Alphabet makes up of 5.02% of the John Hancock Multifactor Technology ETF (JHMT) portfolio, lower than the Calamos Focus Growth ETF, but it also offers a significantly lower expense ratio, at just 0.50%.
Even though the phone and the other hardware products are not likely to generate significant revenue, Android is an important part of Google's search ecosystem; what's more, it's likely to help build brand cachet.
"I think it's basically a call option," Bailey noted, saying investors are not counting on much right away from the yet-to-be announced devices. "If these devices work, it'll help upside, but we're not anticipating any meaningful near-term revenue growth from these businesses."
PowerShares NASDAQ Internet Portfolio ETF
PowerShares NASDAQ Internet Portfolio ETF (PNQI) is slightly different from the other two listed in that it owns the Class C shares with the GOOG ticker, which have different voting rights than the Class A GOOGL shares.
Despite that slight difference, Alphabet makes up 7.85% of the fund, one which has an expense ratio of 0.60%.It gives you slightly more exposure to Alphabet's search business, as well as its burgeoning cloud business, one which R.W. Baird analyst Colin Sebastian is positive on, following Google's acquisition of Apigee ( APIC) in early September.
"Google already manages one of the largest networks of applications in the world (i.e.

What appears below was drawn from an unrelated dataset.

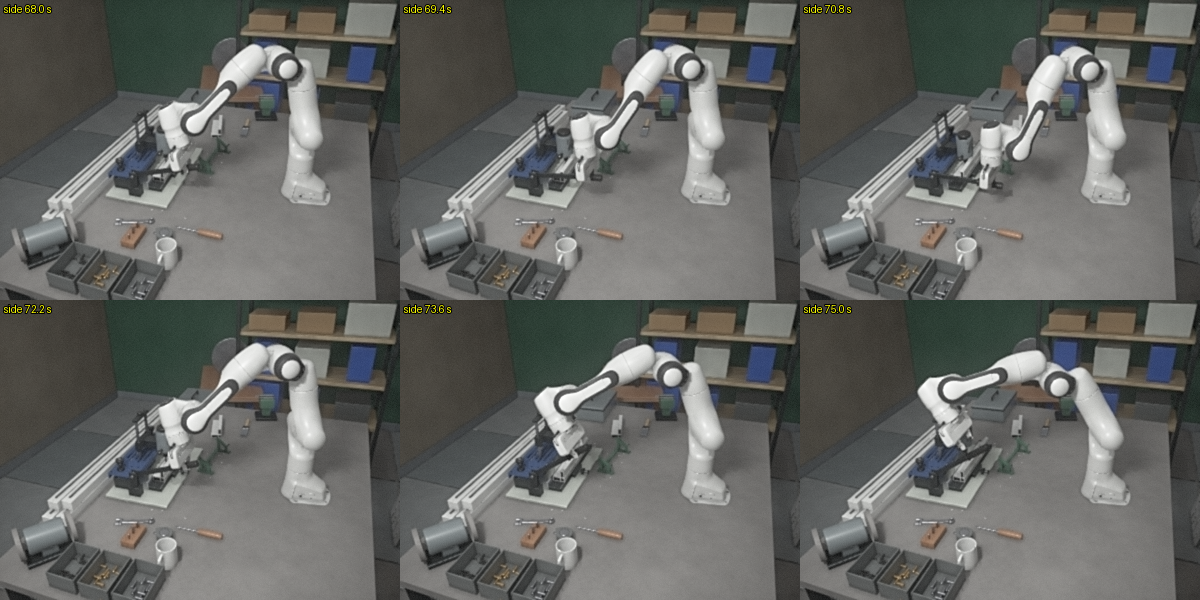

Chrome, Maps, YouTube, Gmail), and adding Apigee's technology to its Cloud Platform provides Google with a more compelling value proposition to prospective customers," Sebastian wrote in a note to clients. "As more companies look to move IT to the cloud given the cost/operational advantages, we believe a robust API management platform can be a differentiating feature for Google's Cloud offering, particularly given the secular trends in mobile apps."